Abstract Art

Abstract art is a form of modern and post-modern art that focuses on the power of each individual work to express compositions in a new way. Works in this genre are often non-representational (which means that the artist’s forms may vary from a small degree of inaccurate representation of images to total abstraction with no recognizable imagery). Abstract art includes the movements of Cubism, Neoplasticism, and Abstract Expressionism. With the Cubist works of Georges Braque and Pablo Picasso, abstract art appeared regularly in the West by the early 1900s. Artists often mirrored changes in science and technology in the twentieth century with abstract art forms.

Born in 1914 in the Siberian town of Chelyabinsk, abstract artist Esphyr Slobodkina offers a glimpse of abstract art in the first half of the twentieth century. In Composition (1940), oil on gessoed masonite, she creates forms using solid colors, including blue, purple, red, brown, grey, white and black. With simple shapes, the observer sees the importance of line.
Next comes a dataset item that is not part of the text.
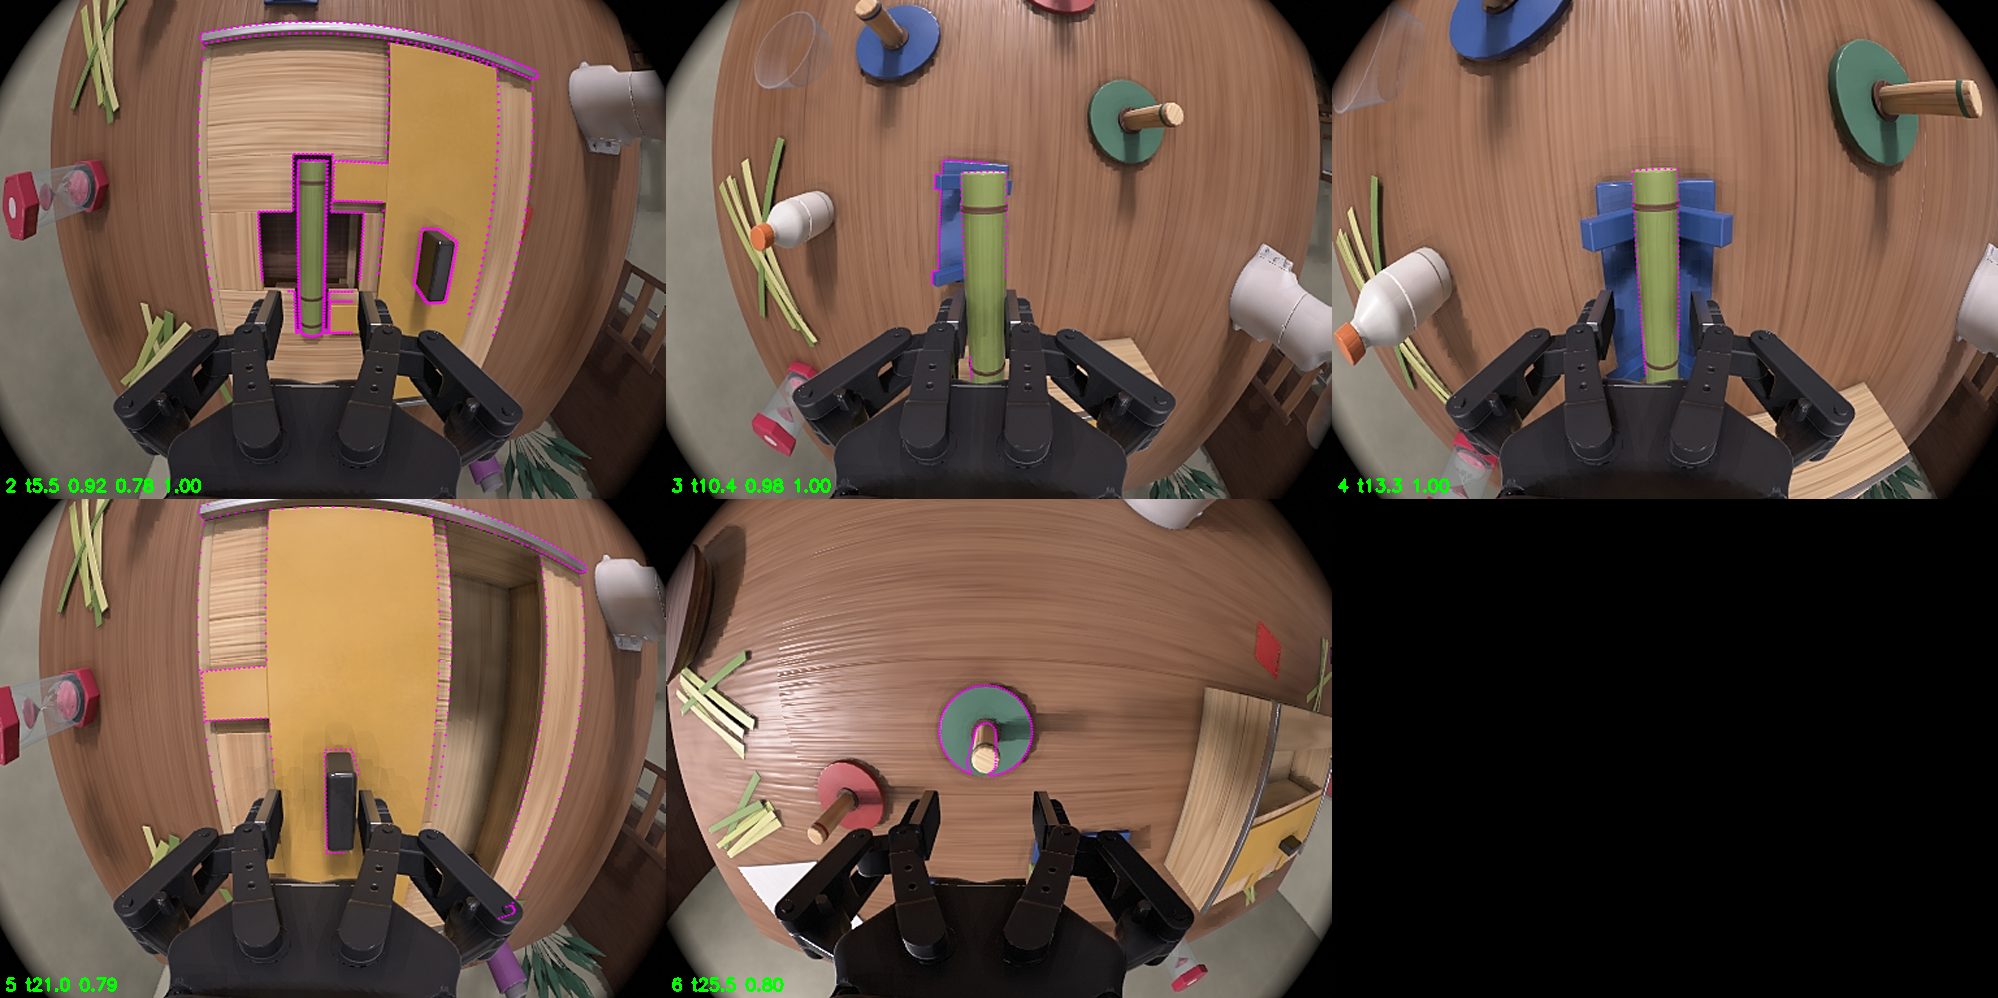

The abstract artist might intentionally use vertical, horizontal, or diagonal lines or simple shapes in a particular pattern to create movement or another visual effect. When shapes are not clearly defined in abstract art, other elements like color and line might become more important.

Color choices were important in another work, Abstraction with Red Circle (c. 1938); the artist uses a simpler combination of colors, including black, muted grays, yellow, red, and green. The last three colors are used to make small shapes stand out on the otherwise black and gray work. In these two works, we see that the subject and the specific shapes are not individually important. Rather, shapes combine to achieve balance. The great thing about Slobodkina is that she did not just paint. She wrote and illustrated children’s books, including the famous title, Caps for Sale, a Tale of a Peddler, Some Monkeys, and Their Monkey Business. She died at the age of 93 in 2002.

Mark Rothko, an Abstract Expressionist painter and printmaker, was born in 1903 in Dvinsk, Russia. His original name was Marcus Rothkovich, and his hometown is now part of the modern state of Latvia. Rothko was a pioneer of the style of the 1950s and 1960s called color field theory in which large areas of color decorate the whole canvas. The field of color implies that the forms move beyond their borders into infinity. In “Untitled Work” (1955), the artist uses three rectangles (red, black, and white on yellow) to create a color composition on the picture. Rothko painted many rectangle compositions, and in his final years he painted contemplative murals at Houston’s Rothko Chapel. Rothko died in 1970.

Abstract art offers many more examples of the artist’s partial or complete departure from representational technique, and it thrives in the post-Modern world.